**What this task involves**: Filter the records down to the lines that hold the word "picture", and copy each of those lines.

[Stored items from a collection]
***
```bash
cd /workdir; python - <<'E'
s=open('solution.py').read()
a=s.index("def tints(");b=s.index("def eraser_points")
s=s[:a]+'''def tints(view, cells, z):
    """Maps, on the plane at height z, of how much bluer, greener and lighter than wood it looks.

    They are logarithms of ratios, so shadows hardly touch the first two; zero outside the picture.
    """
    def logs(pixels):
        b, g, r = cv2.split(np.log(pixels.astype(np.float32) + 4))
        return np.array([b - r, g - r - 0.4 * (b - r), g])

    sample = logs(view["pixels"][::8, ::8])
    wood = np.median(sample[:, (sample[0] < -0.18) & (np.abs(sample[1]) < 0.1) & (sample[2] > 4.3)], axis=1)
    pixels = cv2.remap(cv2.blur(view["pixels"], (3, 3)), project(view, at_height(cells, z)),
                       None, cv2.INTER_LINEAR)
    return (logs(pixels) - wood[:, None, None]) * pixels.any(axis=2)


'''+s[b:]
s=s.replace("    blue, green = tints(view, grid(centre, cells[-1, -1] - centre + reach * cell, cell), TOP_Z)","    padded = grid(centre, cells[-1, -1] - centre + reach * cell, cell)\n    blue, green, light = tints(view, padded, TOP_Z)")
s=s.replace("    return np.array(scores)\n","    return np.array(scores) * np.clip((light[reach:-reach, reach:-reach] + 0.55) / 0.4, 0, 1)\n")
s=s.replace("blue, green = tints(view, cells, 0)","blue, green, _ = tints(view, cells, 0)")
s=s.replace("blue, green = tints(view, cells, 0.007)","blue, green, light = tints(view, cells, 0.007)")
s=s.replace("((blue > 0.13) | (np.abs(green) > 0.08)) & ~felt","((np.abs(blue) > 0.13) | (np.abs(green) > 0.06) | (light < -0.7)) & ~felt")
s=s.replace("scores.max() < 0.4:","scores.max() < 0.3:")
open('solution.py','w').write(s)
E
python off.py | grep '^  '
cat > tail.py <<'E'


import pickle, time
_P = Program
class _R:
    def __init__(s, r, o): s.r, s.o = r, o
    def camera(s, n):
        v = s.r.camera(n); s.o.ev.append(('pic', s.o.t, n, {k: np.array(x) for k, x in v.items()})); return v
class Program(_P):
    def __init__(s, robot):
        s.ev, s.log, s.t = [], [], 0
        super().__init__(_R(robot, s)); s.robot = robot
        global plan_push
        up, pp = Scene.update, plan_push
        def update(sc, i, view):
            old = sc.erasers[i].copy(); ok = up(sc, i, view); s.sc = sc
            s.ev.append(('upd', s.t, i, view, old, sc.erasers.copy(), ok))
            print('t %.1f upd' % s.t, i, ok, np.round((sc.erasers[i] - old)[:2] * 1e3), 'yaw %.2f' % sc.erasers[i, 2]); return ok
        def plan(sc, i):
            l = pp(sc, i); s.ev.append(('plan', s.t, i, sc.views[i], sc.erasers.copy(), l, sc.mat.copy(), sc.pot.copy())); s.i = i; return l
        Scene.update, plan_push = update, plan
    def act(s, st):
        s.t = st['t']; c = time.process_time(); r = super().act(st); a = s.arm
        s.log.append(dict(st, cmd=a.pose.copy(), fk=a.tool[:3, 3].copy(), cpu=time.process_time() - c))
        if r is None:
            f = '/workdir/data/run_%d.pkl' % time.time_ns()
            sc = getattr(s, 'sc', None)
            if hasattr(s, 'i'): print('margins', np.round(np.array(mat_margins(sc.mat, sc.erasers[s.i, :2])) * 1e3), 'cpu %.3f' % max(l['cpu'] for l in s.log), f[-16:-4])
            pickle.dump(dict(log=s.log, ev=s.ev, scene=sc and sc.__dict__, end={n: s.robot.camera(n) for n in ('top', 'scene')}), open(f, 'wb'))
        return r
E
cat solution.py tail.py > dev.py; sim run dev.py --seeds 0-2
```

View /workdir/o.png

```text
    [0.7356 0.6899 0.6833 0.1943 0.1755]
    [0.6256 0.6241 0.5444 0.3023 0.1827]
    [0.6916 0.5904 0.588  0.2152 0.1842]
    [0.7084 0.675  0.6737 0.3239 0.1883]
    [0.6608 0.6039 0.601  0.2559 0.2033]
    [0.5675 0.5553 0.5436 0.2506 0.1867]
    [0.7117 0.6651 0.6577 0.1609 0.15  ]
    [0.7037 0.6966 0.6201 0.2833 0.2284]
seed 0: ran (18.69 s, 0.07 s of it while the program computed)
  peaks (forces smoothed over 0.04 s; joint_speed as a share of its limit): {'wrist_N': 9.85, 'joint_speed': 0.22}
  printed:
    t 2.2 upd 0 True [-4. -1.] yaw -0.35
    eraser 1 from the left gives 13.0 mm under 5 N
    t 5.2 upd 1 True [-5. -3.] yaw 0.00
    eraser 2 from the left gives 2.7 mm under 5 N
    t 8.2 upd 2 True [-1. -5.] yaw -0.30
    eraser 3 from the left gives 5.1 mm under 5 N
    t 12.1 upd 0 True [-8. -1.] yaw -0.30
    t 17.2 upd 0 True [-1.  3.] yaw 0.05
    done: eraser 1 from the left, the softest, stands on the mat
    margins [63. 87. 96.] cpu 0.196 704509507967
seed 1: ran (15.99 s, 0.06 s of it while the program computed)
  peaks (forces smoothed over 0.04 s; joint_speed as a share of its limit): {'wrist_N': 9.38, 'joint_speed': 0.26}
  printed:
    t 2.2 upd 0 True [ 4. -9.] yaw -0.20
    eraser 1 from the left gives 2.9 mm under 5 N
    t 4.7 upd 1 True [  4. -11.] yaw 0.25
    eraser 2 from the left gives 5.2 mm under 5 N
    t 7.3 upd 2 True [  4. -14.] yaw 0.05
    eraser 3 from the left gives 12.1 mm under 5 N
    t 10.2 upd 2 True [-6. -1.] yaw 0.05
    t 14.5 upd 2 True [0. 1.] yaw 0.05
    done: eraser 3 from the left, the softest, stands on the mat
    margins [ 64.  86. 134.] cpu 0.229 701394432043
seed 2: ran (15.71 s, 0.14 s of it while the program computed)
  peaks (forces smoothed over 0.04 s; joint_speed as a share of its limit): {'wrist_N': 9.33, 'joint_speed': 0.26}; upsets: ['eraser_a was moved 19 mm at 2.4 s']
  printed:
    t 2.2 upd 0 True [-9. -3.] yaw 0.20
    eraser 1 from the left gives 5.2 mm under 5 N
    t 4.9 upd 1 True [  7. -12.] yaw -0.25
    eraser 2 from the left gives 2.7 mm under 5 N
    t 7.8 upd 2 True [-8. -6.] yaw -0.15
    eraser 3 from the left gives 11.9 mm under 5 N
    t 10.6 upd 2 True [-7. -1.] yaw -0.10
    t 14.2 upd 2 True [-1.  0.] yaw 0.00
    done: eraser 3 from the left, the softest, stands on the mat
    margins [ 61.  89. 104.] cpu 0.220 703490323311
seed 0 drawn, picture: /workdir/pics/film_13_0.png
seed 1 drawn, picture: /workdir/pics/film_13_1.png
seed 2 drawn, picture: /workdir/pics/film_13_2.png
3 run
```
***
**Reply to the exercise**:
    They are logarithms of ratios, so shadows hardly touch the first two; zero outside the picture.
seed 0 drawn, picture: /workdir/pics/film_13_0.png
seed 1 drawn, picture: /workdir/pics/film_13_1.png
seed 2 drawn, picture: /workdir/pics/film_13_2.png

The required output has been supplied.